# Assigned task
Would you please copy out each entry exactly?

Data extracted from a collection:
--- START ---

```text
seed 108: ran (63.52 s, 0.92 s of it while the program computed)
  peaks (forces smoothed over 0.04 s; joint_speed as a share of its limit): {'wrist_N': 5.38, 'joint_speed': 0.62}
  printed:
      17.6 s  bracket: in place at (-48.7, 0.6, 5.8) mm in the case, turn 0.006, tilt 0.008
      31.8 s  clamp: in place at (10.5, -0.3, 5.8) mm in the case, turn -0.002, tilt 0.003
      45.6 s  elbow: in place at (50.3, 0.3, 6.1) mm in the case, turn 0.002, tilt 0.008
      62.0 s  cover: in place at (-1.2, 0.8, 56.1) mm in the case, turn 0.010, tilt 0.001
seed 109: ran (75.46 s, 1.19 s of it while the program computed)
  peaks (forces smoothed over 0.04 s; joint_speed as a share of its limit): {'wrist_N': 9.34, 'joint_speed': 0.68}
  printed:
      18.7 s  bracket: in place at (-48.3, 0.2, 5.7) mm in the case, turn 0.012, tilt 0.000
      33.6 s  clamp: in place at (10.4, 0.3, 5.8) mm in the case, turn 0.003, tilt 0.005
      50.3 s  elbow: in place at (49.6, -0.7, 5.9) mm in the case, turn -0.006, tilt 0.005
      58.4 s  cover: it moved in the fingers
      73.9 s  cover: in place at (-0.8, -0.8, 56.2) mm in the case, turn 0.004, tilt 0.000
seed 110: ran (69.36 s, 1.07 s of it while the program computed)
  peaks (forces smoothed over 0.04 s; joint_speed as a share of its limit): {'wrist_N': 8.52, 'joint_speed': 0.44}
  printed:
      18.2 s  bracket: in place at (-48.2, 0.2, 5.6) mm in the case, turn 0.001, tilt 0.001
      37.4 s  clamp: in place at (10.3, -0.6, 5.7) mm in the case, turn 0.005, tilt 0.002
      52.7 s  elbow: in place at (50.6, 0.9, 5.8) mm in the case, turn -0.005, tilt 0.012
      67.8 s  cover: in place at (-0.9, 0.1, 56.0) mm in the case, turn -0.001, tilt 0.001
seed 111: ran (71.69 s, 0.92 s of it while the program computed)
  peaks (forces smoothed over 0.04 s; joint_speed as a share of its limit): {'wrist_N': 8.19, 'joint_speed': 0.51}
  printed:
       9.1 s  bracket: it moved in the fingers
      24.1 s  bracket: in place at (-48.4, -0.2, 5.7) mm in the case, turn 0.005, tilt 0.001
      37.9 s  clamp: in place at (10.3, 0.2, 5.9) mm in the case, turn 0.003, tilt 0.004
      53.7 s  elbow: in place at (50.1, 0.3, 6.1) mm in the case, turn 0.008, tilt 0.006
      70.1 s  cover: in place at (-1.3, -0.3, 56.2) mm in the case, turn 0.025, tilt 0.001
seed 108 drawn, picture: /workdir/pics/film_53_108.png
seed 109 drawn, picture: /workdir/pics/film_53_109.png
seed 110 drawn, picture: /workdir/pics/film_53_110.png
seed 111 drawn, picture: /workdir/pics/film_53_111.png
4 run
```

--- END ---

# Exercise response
```text
seed 108: ran (63.52 s, 0.92 s of it while the program computed)
  peaks (forces smoothed over 0.04 s; joint_speed as a share of its limit): {'wrist_N': 5.38, 'joint_speed': 0.62}
  printed:
      17.6 s  bracket: in place at (-48.7, 0.6, 5.8) mm in the case, turn 0.006, tilt 0.008
      31.8 s  clamp: in place at (10.5, -0.3, 5.8) mm in the case, turn -0.002, tilt 0.003
      45.6 s  elbow: in place at (50.3, 0.3, 6.1) mm in the case, turn 0.002, tilt 0.008
      62.0 s  cover: in place at (-1.2, 0.8, 56.1) mm in the case, turn 0.010, tilt 0.001
seed 109: ran (75.46 s, 1.19 s of it while the program computed)
  peaks (forces smoothed over 0.04 s; joint_speed as a share of its limit): {'wrist_N': 9.34, 'joint_speed': 0.68}
  printed:
      18.7 s  bracket: in place at (-48.3, 0.2, 5.7) mm in the case, turn 0.012, tilt 0.000
      33.6 s  clamp: in place at (10.4, 0.3, 5.8) mm in the case, turn 0.003, tilt 0.005
      50.3 s  elbow: in place at (49.6, -0.7, 5.9) mm in the case, turn -0.006, tilt 0.005
      58.4 s  cover: it moved in the fingers
      73.9 s  cover: in place at (-0.8, -0.8, 56.2) mm in the case, turn 0.004, tilt 0.000
seed 110: ran (69.36 s, 1.07 s of it while the program computed)
  peaks (forces smoothed over 0.04 s; joint_speed as a share of its limit): {'wrist_N': 8.52, 'joint_speed': 0.44}
  printed:
      18.2 s  bracket: in place at (-48.2, 0.2, 5.6) mm in the case, turn 0.001, tilt 0.001
      37.4 s  clamp: in place at (10.3, -0.6, 5.7) mm in the case, turn 0.005, tilt 0.002
      52.7 s  elbow: in place at (50.6, 0.9, 5.8) mm in the case, turn -0.005, tilt 0.012
      67.8 s  cover: in place at (-0.9, 0.1, 56.0) mm in the case, turn -0.001, tilt 0.001
seed 111: ran (71.69 s, 0.92 s of it while the program computed)
  peaks (forces smoothed over 0.04 s; joint_speed as a share of its limit): {'wrist_N': 8.19, 'joint_speed': 0.51}
  printed:
       9.1 s  bracket: it moved in the fingers
      24.1 s  bracket: in place at (-48.4, -0.2, 5.7) mm in the case, turn 0.005, tilt 0.001
      37.9 s  clamp: in place at (10.3, 0.2, 5.9) mm in the case, turn 0.003, tilt 0.004
      53.7 s  elbow: in place at (50.1, 0.3, 6.1) mm in the case, turn 0.008, tilt 0.006
      70.1 s  cover: in place at (-1.3, -0.3, 56.2) mm in the case, turn 0.025, tilt 0.001
seed 108 drawn, picture: /workdir/pics/film_53_108.png
seed 109 drawn, picture: /workdir/pics/film_53_109.png
seed 110 drawn, picture: /workdir/pics/film_53_110.png
seed 111 drawn, picture: /workdir/pics/film_53_111.png
4 run
```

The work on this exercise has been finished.